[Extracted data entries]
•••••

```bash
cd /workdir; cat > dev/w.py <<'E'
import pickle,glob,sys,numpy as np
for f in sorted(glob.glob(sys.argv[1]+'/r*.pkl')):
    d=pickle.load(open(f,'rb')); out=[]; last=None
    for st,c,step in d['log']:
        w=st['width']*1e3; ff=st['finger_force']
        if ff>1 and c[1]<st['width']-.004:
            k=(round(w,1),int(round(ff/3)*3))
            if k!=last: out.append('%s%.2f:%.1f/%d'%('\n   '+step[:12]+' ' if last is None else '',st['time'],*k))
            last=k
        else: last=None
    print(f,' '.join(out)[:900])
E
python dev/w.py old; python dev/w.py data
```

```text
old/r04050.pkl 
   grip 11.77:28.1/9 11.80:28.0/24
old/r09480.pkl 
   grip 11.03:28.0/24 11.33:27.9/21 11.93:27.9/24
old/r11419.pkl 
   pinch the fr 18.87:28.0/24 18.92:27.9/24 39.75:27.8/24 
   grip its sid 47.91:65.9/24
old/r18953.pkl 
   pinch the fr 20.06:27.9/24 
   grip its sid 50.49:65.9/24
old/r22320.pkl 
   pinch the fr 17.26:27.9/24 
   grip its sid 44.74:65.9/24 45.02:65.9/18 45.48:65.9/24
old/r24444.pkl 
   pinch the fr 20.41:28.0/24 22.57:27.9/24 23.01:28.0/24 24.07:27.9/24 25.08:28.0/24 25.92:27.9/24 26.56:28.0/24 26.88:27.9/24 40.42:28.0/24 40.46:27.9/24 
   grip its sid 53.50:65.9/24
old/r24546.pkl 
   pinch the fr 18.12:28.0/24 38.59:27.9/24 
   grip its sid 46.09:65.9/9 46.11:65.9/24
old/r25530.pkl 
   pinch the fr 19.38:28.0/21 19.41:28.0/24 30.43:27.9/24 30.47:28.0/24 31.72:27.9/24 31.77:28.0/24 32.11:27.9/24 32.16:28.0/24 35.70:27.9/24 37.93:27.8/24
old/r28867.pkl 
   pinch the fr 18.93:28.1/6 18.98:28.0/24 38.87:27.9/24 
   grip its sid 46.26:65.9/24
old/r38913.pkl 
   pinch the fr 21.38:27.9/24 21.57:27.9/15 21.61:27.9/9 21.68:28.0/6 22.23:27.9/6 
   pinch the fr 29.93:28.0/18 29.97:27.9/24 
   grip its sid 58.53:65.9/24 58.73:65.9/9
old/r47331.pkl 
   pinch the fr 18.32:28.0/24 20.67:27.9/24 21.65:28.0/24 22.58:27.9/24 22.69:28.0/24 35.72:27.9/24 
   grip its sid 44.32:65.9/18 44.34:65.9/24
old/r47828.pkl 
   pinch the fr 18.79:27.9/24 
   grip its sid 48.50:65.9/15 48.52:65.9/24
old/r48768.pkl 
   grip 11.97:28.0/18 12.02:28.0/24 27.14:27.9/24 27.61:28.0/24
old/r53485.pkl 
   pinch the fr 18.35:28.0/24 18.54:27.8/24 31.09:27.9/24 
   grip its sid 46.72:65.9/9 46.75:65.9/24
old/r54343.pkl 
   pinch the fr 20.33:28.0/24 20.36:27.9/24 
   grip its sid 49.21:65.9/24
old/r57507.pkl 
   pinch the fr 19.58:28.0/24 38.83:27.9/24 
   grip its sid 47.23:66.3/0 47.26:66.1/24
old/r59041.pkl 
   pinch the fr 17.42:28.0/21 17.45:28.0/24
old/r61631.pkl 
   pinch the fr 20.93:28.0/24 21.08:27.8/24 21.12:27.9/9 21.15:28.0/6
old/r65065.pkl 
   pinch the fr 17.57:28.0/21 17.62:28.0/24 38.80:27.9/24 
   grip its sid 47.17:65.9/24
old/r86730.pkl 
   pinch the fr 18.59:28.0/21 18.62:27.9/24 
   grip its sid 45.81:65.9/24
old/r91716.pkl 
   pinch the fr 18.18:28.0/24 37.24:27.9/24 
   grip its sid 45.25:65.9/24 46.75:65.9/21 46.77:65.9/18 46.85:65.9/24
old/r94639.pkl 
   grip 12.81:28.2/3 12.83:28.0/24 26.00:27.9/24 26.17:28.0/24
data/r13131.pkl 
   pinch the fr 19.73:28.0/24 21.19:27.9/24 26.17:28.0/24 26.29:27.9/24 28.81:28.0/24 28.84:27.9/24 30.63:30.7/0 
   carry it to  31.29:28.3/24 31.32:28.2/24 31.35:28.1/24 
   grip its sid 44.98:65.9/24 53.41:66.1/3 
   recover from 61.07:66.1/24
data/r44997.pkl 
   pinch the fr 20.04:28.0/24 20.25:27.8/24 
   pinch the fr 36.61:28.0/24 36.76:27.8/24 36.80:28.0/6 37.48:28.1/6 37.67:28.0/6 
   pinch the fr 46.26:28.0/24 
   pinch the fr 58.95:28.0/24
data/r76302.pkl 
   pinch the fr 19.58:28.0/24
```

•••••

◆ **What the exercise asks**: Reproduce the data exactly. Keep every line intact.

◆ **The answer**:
```bash
cd /workdir; cat > dev/w.py <<'E'
import pickle,glob,sys,numpy as np
for f in sorted(glob.glob(sys.argv[1]+'/r*.pkl')):
    d=pickle.load(open(f,'rb')); out=[]; last=None
    for st,c,step in d['log']:
        w=st['width']*1e3; ff=st['finger_force']
        if ff>1 and c[1]<st['width']-.004:
            k=(round(w,1),int(round(ff/3)*3))
            if k!=last: out.append('%s%.2f:%.1f/%d'%('\n   '+step[:12]+' ' if last is None else '',st['time'],*k))
            last=k
        else: last=None
    print(f,' '.join(out)[:900])
E
python dev/w.py old; python dev/w.py data
```

```text
old/r04050.pkl 
   grip 11.77:28.1/9 11.80:28.0/24
old/r09480.pkl 
   grip 11.03:28.0/24 11.33:27.9/21 11.93:27.9/24
old/r11419.pkl 
   pinch the fr 18.87:28.0/24 18.92:27.9/24 39.75:27.8/24 
   grip its sid 47.91:65.9/24
old/r18953.pkl 
   pinch the fr 20.06:27.9/24 
   grip its sid 50.49:65.9/24
old/r22320.pkl 
   pinch the fr 17.26:27.9/24 
   grip its sid 44.74:65.9/24 45.02:65.9/18 45.48:65.9/24
old/r24444.pkl 
   pinch the fr 20.41:28.0/24 22.57:27.9/24 23.01:28.0/24 24.07:27.9/24 25.08:28.0/24 25.92:27.9/24 26.56:28.0/24 26.88:27.9/24 40.42:28.0/24 40.46:27.9/24 
   grip its sid 53.50:65.9/24
old/r24546.pkl 
   pinch the fr 18.12:28.0/24 38.59:27.9/24 
   grip its sid 46.09:65.9/9 46.11:65.9/24
old/r25530.pkl 
   pinch the fr 19.38:28.0/21 19.41:28.0/24 30.43:27.9/24 30.47:28.0/24 31.72:27.9/24 31.77:28.0/24 32.11:27.9/24 32.16:28.0/24 35.70:27.9/24 37.93:27.8/24
old/r28867.pkl 
   pinch the fr 18.93:28.1/6 18.98:28.0/24 38.87:27.9/24 
   grip its sid 46.26:65.9/24
old/r38913.pkl 
   pinch the fr 21.38:27.9/24 21.57:27.9/15 21.61:27.9/9 21.68:28.0/6 22.23:27.9/6 
   pinch the fr 29.93:28.0/18 29.97:27.9/24 
   grip its sid 58.53:65.9/24 58.73:65.9/9
old/r47331.pkl 
   pinch the fr 18.32:28.0/24 20.67:27.9/24 21.65:28.0/24 22.58:27.9/24 22.69:28.0/24 35.72:27.9/24 
   grip its sid 44.32:65.9/18 44.34:65.9/24
old/r47828.pkl 
   pinch the fr 18.79:27.9/24 
   grip its sid 48.50:65.9/15 48.52:65.9/24
old/r48768.pkl 
   grip 11.97:28.0/18 12.02:28.0/24 27.14:27.9/24 27.61:28.0/24
old/r53485.pkl 
   pinch the fr 18.35:28.0/24 18.54:27.8/24 31.09:27.9/24 
   grip its sid 46.72:65.9/9 46.75:65.9/24
old/r54343.pkl 
   pinch the fr 20.33:28.0/24 20.36:27.9/24 
   grip its sid 49.21:65.9/24
old/r57507.pkl 
   pinch the fr 19.58:28.0/24 38.83:27.9/24 
   grip its sid 47.23:66.3/0 47.26:66.1/24
old/r59041.pkl 
   pinch the fr 17.42:28.0/21 17.45:28.0/24
old/r61631.pkl 
   pinch the fr 20.93:28.0/24 21.08:27.8/24 21.12:27.9/9 21.15:28.0/6
old/r65065.pkl 
   pinch the fr 17.57:28.0/21 17.62:28.0/24 38.80:27.9/24 
   grip its sid 47.17:65.9/24
old/r86730.pkl 
   pinch the fr 18.59:28.0/21 18.62:27.9/24 
   grip its sid 45.81:65.9/24
old/r91716.pkl 
   pinch the fr 18.18:28.0/24 37.24:27.9/24 
   grip its sid 45.25:65.9/24 46.75:65.9/21 46.77:65.9/18 46.85:65.9/24
old/r94639.pkl 
   grip 12.81:28.2/3 12.83:28.0/24 26.00:27.9/24 26.17:28.0/24
data/r13131.pkl 
   pinch the fr 19.73:28.0/24 21.19:27.9/24 26.17:28.0/24 26.29:27.9/24 28.81:28.0/24 28.84:27.9/24 30.63:30.7/0 
   carry it to  31.29:28.3/24 31.32:28.2/24 31.35:28.1/24 
   grip its sid 44.98:65.9/24 53.41:66.1/3 
   recover from 61.07:66.1/24
data/r44997.pkl 
   pinch the fr 20.04:28.0/24 20.25:27.8/24 
   pinch the fr 36.61:28.0/24 36.76:27.8/24 36.80:28.0/6 37.48:28.1/6 37.67:28.0/6 
   pinch the fr 46.26:28.0/24 
   pinch the fr 58.95:28.0/24
data/r76302.pkl 
   pinch the fr 19.58:28.0/24
```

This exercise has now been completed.